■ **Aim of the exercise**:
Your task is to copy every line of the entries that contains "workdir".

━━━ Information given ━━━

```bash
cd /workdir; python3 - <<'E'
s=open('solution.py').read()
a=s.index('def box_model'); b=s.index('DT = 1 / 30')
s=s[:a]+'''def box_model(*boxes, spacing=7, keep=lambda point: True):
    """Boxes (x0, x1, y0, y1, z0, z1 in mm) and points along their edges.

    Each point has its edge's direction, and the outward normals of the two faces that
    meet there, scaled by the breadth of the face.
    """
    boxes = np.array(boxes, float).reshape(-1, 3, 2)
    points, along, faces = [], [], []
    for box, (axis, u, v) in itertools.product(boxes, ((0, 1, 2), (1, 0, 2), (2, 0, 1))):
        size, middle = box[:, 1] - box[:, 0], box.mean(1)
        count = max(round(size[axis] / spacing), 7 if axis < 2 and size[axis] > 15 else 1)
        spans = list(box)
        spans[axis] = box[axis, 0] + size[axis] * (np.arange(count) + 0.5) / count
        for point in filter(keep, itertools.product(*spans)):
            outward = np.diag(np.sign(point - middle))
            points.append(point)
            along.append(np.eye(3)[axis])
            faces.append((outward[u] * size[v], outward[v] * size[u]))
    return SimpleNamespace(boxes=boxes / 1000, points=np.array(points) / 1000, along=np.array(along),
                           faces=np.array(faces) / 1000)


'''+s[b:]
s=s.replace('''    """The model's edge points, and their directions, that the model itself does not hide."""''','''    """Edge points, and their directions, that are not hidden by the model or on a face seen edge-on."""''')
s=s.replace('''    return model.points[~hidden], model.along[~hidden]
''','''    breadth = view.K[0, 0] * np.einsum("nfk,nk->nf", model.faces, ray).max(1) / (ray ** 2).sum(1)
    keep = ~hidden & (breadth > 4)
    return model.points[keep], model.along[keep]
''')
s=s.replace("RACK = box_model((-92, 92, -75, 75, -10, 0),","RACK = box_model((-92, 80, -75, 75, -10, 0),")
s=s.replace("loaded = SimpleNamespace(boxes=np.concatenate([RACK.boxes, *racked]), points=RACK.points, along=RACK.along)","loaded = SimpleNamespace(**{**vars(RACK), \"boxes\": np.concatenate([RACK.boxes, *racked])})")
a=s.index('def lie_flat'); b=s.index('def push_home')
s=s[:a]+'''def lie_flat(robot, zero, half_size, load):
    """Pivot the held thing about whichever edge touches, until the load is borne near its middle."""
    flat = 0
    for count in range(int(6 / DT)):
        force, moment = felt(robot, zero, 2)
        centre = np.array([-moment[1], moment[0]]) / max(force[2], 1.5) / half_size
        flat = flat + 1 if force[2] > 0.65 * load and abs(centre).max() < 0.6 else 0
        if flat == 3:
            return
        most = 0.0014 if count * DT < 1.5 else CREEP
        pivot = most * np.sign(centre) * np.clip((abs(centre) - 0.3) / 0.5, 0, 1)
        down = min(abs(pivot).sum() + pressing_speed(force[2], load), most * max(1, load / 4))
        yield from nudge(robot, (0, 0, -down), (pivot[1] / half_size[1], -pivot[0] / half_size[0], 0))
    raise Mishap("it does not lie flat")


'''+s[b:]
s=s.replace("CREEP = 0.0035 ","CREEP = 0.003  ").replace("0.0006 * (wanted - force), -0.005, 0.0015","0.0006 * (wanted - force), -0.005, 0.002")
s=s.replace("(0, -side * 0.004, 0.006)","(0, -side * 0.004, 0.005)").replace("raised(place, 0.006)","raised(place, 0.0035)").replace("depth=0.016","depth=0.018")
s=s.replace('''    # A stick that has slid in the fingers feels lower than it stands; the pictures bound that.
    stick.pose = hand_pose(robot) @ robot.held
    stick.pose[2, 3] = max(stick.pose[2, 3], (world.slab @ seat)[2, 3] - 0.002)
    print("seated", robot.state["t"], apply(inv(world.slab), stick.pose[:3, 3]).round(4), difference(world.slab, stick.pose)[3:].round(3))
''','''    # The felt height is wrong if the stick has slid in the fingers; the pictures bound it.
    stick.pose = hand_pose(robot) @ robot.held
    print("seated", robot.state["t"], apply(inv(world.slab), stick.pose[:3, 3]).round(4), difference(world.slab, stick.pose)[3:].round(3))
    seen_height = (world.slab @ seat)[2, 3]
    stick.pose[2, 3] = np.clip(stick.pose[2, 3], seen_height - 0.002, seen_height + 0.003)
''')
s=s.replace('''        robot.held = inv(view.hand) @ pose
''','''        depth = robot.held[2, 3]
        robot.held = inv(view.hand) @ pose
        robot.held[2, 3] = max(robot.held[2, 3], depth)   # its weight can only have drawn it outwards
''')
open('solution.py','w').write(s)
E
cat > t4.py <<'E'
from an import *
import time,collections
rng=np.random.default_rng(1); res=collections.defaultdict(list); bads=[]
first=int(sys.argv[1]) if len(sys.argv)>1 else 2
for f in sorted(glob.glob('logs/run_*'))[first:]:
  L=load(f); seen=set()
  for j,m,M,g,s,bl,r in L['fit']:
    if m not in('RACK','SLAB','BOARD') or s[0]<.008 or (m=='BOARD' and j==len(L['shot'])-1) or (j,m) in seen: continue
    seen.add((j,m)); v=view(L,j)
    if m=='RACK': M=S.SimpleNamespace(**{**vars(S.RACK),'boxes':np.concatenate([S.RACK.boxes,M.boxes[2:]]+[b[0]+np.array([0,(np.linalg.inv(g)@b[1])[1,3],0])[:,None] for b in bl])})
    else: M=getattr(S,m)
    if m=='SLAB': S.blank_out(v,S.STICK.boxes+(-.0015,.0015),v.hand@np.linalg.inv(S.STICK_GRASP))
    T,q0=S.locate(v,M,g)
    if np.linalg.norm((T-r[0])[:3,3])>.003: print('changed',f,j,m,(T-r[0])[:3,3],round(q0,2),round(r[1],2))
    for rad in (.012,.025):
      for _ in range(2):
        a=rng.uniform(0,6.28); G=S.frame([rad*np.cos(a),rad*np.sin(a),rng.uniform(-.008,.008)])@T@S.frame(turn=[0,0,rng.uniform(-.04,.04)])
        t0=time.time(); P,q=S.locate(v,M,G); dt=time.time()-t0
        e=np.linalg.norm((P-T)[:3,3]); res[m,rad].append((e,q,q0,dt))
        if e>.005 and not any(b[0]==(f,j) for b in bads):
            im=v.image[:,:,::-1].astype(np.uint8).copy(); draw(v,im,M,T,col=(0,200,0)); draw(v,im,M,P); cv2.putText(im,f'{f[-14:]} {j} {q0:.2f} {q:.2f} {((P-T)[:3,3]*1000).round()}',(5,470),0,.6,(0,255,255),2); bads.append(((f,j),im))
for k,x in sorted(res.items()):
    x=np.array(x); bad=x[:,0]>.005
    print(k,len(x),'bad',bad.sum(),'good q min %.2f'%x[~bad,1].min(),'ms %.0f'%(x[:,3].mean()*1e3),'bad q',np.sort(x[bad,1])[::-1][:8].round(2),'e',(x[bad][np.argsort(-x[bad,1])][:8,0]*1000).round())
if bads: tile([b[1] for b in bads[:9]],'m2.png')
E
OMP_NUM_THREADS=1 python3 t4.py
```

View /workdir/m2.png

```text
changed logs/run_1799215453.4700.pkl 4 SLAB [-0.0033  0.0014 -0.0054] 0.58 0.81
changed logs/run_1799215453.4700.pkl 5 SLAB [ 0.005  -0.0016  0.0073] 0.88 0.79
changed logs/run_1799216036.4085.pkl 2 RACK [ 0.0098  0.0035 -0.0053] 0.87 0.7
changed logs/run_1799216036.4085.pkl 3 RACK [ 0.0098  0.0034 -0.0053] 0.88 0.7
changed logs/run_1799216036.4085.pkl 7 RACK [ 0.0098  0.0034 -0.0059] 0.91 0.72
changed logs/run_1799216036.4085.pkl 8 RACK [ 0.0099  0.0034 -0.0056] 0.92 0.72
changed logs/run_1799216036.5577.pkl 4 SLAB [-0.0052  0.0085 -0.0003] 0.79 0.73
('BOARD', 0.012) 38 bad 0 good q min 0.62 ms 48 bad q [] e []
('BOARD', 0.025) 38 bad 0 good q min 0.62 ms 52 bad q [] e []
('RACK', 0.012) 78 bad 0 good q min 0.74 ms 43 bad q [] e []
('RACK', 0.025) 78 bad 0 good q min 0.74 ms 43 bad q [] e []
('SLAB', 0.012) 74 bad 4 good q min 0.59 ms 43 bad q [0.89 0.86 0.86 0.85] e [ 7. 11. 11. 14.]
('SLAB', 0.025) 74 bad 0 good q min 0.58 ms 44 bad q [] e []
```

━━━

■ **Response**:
cd /workdir; python3 - <<'E'
View /workdir/m2.png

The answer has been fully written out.